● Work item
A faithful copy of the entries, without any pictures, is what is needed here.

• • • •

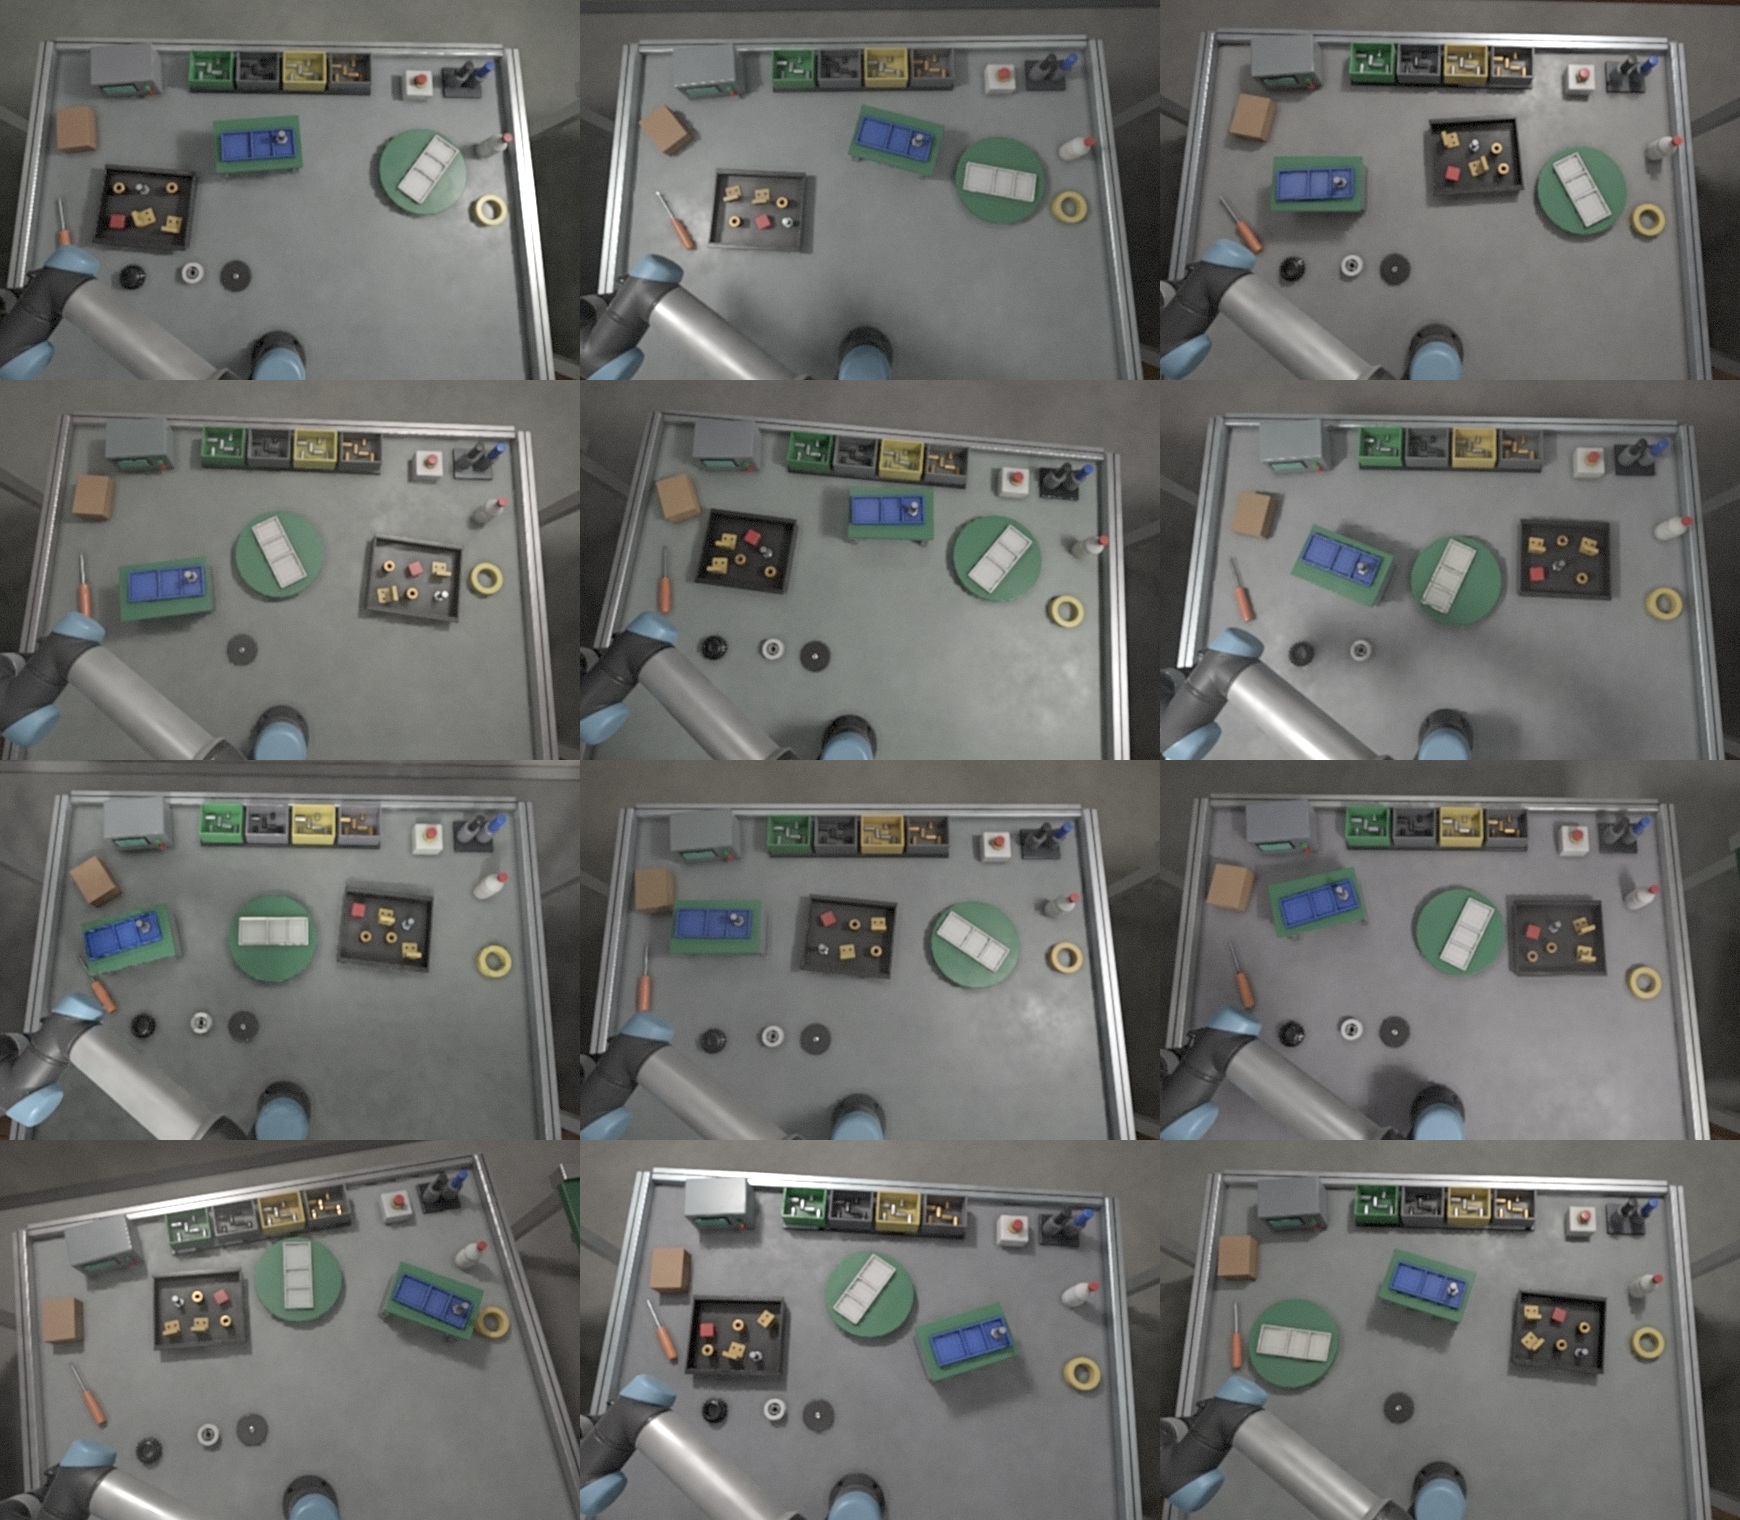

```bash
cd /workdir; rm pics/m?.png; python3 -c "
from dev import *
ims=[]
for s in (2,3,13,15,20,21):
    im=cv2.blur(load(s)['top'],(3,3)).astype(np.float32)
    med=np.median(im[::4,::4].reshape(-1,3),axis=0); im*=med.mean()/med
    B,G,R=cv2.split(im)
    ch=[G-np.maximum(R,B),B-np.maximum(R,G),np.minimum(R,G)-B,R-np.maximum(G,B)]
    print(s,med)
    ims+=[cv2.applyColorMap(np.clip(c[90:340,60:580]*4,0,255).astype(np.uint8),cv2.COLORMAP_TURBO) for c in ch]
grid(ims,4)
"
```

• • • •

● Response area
```bash
cd /workdir; rm pics/m?.png; python3 -c "
from dev import *
ims=[]
for s in (2,3,13,15,20,21):
    im=cv2.blur(load(s)['top'],(3,3)).astype(np.float32)
    med=np.median(im[::4,::4].reshape(-1,3),axis=0); im*=med.mean()/med
    B,G,R=cv2.split(im)
    ch=[G-np.maximum(R,B),B-np.maximum(R,G),np.minimum(R,G)-B,R-np.maximum(G,B)]
    print(s,med)
    ims+=[cv2.applyColorMap(np.clip(c[90:340,60:580]*4,0,255).astype(np.uint8),cv2.COLORMAP_TURBO) for c in ch]
grid(ims,4)
"
```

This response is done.